Uncharted, la recensione

Correva l’anno 2007 – fine del 2007, per la precisione – e su Play Station 3 esordiva un titolo molto atteso che nei mesi precedenti aveva caricato d’hype i videogiocatori, soprattutto per una grafica davvero impressionante. Si trattava di Uncharted: Drake’s Fortune, action avventuroso in terza persona sviluppato da Naughty Dog… si, proprio lo Studio di Crash Bandicoot e Jak and Daxter!

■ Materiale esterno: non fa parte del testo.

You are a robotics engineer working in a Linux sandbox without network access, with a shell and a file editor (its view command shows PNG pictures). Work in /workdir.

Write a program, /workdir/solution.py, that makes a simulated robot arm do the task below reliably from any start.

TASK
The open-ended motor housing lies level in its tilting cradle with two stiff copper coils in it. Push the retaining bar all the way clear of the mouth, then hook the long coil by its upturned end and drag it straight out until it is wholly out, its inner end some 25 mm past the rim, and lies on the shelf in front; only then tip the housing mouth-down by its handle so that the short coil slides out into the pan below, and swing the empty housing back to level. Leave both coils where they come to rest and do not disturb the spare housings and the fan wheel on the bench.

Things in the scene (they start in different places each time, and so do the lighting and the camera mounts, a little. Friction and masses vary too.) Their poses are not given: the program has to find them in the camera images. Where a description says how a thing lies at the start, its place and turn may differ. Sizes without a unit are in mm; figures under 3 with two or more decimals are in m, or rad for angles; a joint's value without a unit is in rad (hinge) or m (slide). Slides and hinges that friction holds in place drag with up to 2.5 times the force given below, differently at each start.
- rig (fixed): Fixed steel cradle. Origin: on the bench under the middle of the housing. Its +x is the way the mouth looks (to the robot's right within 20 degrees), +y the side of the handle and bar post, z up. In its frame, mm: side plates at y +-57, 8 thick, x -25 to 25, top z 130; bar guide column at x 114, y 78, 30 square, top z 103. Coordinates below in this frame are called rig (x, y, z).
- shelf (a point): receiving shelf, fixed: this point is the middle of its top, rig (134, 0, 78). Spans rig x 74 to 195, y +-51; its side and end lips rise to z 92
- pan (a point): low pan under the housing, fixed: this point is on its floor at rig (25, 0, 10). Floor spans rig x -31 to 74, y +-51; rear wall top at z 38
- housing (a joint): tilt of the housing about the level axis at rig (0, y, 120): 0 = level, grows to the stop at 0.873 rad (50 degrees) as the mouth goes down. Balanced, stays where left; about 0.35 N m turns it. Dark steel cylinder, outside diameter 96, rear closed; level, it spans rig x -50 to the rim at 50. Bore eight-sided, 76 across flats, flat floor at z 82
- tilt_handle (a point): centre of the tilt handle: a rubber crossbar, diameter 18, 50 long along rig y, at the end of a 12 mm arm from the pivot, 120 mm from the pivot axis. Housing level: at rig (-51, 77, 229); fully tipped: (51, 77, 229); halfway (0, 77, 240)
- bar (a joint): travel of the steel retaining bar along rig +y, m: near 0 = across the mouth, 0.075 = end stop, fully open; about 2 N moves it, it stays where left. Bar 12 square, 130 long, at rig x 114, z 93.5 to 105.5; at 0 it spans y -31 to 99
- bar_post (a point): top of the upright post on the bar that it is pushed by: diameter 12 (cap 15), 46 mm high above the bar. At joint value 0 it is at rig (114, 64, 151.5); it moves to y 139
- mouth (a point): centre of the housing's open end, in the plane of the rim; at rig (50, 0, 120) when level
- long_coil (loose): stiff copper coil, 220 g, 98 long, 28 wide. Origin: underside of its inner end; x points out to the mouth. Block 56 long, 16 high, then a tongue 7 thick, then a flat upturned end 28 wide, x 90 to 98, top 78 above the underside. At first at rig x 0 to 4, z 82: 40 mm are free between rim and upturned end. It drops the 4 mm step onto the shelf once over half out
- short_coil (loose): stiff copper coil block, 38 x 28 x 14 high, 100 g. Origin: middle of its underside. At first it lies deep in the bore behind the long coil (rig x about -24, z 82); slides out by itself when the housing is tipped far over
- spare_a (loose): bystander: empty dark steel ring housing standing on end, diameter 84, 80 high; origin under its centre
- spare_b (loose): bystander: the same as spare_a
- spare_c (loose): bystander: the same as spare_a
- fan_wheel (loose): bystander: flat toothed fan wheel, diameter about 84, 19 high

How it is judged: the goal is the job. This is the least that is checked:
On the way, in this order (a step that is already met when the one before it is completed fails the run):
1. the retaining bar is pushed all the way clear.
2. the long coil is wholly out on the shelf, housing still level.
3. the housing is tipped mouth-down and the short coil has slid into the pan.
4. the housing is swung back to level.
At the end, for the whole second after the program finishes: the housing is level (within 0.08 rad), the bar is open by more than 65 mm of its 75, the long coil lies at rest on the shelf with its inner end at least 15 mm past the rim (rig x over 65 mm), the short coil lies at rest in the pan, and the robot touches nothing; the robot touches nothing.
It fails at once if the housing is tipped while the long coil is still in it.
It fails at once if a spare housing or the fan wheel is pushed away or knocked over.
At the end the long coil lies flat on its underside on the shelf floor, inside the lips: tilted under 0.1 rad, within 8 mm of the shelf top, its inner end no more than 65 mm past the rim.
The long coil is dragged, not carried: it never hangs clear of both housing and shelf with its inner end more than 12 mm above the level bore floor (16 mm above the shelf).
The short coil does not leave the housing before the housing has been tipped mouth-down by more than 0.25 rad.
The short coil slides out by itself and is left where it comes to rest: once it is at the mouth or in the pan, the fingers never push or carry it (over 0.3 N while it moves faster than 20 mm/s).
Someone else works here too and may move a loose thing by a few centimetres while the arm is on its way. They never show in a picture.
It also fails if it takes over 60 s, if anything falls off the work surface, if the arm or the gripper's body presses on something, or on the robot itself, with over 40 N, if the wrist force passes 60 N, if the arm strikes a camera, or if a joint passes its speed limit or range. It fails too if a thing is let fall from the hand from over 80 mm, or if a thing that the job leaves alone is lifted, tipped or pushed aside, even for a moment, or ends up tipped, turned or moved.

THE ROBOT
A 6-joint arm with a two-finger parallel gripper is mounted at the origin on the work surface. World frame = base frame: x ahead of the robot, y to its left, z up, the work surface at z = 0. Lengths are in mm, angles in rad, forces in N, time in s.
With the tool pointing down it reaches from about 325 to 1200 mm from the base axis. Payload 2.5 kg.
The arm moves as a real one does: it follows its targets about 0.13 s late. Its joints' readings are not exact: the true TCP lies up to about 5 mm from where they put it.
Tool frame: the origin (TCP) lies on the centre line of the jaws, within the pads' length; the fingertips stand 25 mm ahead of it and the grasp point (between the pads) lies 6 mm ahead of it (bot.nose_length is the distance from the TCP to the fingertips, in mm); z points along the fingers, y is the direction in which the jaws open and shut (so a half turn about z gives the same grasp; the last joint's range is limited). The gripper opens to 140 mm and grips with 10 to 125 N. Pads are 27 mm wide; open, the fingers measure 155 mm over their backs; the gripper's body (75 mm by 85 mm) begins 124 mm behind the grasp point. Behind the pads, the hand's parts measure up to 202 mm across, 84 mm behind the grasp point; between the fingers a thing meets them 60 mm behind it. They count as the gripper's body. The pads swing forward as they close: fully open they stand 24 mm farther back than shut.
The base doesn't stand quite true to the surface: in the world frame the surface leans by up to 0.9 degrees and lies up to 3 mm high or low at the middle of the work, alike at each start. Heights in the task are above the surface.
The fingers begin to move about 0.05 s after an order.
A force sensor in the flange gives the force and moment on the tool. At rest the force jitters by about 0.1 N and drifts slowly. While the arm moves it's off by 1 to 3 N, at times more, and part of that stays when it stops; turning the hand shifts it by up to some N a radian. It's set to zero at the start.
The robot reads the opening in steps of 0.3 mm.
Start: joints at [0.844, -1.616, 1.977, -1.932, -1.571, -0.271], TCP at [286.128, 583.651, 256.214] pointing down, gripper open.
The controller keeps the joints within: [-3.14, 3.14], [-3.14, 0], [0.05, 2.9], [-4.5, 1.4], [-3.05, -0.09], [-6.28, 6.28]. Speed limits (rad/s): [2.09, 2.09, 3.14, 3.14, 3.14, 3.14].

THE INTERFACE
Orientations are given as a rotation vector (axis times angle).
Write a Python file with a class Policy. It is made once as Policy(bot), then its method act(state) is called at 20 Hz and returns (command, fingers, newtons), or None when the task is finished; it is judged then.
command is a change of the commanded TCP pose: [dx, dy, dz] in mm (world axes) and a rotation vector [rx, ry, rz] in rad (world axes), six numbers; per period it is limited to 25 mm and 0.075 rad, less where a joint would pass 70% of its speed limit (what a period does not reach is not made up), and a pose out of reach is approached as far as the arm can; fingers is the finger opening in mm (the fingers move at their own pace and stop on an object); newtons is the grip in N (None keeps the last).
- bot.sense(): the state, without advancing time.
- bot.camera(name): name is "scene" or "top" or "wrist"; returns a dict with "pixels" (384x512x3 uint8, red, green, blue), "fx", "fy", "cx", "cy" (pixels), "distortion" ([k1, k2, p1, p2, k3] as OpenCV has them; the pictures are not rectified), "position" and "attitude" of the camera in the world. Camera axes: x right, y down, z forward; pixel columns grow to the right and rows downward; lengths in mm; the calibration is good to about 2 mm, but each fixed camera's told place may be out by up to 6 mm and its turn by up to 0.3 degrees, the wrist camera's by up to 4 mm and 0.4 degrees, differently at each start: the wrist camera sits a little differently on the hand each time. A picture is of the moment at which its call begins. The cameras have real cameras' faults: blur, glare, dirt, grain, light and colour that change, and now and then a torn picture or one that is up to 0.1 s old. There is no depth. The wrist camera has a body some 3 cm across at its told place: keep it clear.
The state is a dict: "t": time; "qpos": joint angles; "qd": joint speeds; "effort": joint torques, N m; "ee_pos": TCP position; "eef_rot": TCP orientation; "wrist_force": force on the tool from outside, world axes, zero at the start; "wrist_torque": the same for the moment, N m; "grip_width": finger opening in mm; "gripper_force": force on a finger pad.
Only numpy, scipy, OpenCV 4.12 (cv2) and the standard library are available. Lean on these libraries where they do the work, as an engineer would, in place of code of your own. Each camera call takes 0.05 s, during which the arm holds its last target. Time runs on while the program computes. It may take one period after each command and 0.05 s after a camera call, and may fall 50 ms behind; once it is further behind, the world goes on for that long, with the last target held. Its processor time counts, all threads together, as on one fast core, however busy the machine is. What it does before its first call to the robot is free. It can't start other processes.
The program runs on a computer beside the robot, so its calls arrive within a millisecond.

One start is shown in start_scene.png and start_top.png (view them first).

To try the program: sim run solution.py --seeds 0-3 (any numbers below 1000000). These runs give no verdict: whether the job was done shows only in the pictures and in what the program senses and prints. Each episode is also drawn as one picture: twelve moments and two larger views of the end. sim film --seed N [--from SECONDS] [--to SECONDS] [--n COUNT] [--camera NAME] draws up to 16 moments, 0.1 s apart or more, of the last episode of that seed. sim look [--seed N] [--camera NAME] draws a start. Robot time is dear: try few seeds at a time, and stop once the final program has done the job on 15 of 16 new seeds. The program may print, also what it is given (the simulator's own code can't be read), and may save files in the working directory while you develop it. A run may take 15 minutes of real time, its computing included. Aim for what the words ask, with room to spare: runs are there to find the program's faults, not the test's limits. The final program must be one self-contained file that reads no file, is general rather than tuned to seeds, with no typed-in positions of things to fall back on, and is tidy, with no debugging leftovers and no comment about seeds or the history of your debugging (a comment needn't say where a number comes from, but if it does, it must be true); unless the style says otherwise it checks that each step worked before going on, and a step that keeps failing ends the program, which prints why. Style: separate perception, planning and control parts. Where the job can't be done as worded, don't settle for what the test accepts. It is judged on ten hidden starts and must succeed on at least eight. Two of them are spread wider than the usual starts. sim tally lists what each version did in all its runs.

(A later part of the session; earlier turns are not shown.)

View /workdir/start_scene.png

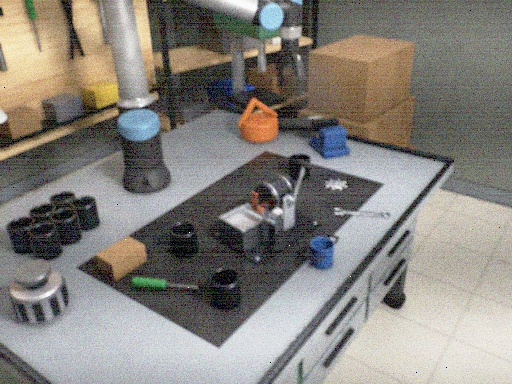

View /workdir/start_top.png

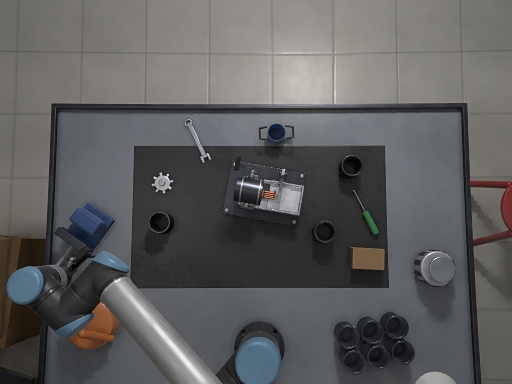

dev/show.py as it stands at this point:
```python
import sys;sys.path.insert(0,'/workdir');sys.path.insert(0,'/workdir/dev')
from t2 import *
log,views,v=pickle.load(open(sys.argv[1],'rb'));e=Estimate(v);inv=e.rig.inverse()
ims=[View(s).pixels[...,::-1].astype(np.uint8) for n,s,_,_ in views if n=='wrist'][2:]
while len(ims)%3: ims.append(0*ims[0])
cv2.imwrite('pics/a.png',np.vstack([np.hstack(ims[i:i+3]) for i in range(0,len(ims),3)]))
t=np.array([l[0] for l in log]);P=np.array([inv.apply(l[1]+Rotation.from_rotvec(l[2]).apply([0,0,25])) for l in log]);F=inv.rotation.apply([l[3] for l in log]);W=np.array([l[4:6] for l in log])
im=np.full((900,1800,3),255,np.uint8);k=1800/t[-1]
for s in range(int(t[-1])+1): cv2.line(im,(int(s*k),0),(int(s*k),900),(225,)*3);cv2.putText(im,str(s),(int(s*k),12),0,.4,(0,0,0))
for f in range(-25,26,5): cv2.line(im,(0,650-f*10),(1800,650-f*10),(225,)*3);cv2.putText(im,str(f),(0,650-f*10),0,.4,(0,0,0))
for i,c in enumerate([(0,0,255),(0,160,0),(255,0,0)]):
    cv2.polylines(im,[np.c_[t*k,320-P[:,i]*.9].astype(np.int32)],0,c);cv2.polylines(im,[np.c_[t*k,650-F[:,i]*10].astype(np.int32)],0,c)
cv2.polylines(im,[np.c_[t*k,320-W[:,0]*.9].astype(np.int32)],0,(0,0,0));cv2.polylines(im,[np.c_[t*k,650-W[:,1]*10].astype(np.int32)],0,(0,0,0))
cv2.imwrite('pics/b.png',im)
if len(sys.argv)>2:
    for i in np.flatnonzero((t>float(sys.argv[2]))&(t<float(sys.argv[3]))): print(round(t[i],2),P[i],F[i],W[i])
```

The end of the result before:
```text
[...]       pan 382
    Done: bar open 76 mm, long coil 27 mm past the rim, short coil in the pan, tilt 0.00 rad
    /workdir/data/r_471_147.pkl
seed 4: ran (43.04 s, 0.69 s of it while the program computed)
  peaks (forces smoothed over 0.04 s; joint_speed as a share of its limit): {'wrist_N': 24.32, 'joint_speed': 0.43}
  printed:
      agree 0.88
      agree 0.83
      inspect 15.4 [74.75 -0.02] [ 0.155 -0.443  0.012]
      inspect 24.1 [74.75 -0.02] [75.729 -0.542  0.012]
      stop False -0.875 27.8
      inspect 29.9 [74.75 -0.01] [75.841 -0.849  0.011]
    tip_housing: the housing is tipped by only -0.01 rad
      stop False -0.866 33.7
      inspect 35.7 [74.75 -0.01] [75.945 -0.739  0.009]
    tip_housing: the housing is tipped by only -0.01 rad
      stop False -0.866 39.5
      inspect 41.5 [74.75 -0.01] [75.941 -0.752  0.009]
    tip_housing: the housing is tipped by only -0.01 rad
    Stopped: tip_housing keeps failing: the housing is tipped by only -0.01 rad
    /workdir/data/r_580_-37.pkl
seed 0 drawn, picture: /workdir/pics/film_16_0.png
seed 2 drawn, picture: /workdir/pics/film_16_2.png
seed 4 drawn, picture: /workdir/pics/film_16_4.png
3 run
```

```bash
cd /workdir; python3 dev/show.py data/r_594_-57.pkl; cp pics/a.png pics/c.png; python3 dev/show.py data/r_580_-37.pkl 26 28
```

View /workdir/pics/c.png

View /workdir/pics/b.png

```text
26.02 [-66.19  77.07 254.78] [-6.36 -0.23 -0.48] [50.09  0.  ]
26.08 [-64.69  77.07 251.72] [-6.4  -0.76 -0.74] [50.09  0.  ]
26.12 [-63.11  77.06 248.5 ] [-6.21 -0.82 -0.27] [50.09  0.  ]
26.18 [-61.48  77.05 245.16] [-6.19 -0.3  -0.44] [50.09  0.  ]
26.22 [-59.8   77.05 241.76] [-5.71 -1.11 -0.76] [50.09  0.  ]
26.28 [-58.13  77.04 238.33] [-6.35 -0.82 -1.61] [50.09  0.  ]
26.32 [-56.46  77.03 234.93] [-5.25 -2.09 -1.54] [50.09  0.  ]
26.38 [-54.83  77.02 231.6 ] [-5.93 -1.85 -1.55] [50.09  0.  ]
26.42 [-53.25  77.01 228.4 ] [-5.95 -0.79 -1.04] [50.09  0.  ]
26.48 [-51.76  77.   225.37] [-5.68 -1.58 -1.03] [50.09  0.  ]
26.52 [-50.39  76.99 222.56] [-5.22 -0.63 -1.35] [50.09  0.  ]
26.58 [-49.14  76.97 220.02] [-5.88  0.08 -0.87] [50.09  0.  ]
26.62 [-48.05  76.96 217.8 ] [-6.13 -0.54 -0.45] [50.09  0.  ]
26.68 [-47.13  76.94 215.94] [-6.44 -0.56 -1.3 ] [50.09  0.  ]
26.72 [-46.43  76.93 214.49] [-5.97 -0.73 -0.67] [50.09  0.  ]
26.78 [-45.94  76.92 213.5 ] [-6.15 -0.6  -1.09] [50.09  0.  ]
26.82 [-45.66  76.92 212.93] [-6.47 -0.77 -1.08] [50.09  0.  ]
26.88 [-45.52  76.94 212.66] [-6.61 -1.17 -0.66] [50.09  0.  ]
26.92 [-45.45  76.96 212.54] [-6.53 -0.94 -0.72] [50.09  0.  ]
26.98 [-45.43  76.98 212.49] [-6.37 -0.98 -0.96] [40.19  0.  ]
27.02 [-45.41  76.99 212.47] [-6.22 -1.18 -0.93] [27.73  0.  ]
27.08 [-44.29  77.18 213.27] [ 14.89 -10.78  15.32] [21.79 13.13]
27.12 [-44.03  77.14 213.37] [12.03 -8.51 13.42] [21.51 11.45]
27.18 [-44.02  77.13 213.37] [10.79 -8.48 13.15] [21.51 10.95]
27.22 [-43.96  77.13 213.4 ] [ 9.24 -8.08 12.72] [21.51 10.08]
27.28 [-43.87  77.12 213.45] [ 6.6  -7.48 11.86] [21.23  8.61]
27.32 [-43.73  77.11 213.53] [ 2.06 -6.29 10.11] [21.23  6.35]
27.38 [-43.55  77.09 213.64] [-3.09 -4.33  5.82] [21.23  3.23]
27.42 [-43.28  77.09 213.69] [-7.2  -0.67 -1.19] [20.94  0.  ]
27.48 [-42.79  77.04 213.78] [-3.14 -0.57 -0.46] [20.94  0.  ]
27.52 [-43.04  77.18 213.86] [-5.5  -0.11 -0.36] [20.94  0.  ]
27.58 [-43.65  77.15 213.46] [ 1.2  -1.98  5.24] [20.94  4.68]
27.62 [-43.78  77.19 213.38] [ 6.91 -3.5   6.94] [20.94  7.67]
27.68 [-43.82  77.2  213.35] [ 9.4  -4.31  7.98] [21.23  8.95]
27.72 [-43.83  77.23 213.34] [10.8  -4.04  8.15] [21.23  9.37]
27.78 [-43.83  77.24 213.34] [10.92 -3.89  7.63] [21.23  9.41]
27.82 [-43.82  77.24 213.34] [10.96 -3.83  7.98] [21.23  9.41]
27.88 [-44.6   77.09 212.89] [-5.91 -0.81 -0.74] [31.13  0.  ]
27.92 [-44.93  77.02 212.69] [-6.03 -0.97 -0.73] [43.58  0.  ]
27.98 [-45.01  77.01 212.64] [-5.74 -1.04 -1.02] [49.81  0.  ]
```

Nel momento in cui cominciavano a fioccare recensioni entusiaste su siti e riviste specializzate, si realizzava che il mondo dei videogiochi stava cambiando perché Uncharted: Drake’s Fortune non era sono un videogame d’avventura dal motore grafico potentissimo e dall’elevata giocabilità, ma anche un nuovo punto saldo nel genere avventuroso tanto da ridefinire perfino l’approccio al da lì imminente rilancio di Tomb Raider.

Ma un dato era sotto gli occhi di tutti fin da subito: Uncharted: Drake’s Fortune e i suoi tre seguiti avevano un fortissimo impianto cinematografico e delle sceneggiature già scritte, perfette per diventare film d’azione. Un destino segnato, dal momento che Sony ha opzionato Uncharted per farlo diventare un film già nel 2008 e da allora il processo di adattamento ha avuto un iter a dir poco complesso, dal momento che si sono succeduti ben sei registi – tra cui David O. Russell de Il lato positivo e Shawn Levy di Real Steel – prima che Ruben Fleischer (Benvenuti a Zombieland, Venom) fosse scelto nel 2019 per dirigere il film. Allo stesso modo, il ruolo di Nathan Drake è passato dalle mani di Mark Wahlberg (che è rimasto comunque nel cast) a quelle di Tom Holland, con l’intento di creare una origin story con il protagonista ventenne.

Insomma, prima di arrivare nelle sale, il 17 febbraio 2022, dopo le complicazioni produttive date dalla pandemia, Uncharted ha avuto una storia molto ricca che ha portato a un godibilissimo film d’azione che rimane incredibilmente (e giustamente) fedele allo spirito del videogame pur non ponendosi come adattamento diretto di alcun capitolo della saga.

Il giovane Nathan Drake, orfano di entrambi i genitori e cresciuto in orfanotrofio insieme allo scapestrato fratello Sam, lavora come barman e arrotonda dedicandosi a ingegnosi furtarelli. Una sera, il ragazzo viene colto in flagrante da Victor Sullivan, detto Sully, un collezionista d’arte e abile ladro a sua volta che vede in Nathan la persona giusta che possa aiutarlo a portare a segno un importante colpo. I due, infatti, devono intrufolarsi in una casa d’aste e rubare un crocefisso appartenuto a Ferdinando Magellano che, secondo la leggenda, dovrebbe rappresentare la chiave per trovare l’immenso tesoro raccolto dall’esploratore e nascosto dalla sua ciurma. Ma il nobile collezionista d’arte Santiago Moncada è fortemente intenzionato ad aggiudicarsi all’asta il crocefisso perché, oltre ad essere a conoscenza del presunto tesoro, è un lontano discendente della famiglia che finanziò il viaggio di Magellano, quindi legittimo proprietario di quelle fortune.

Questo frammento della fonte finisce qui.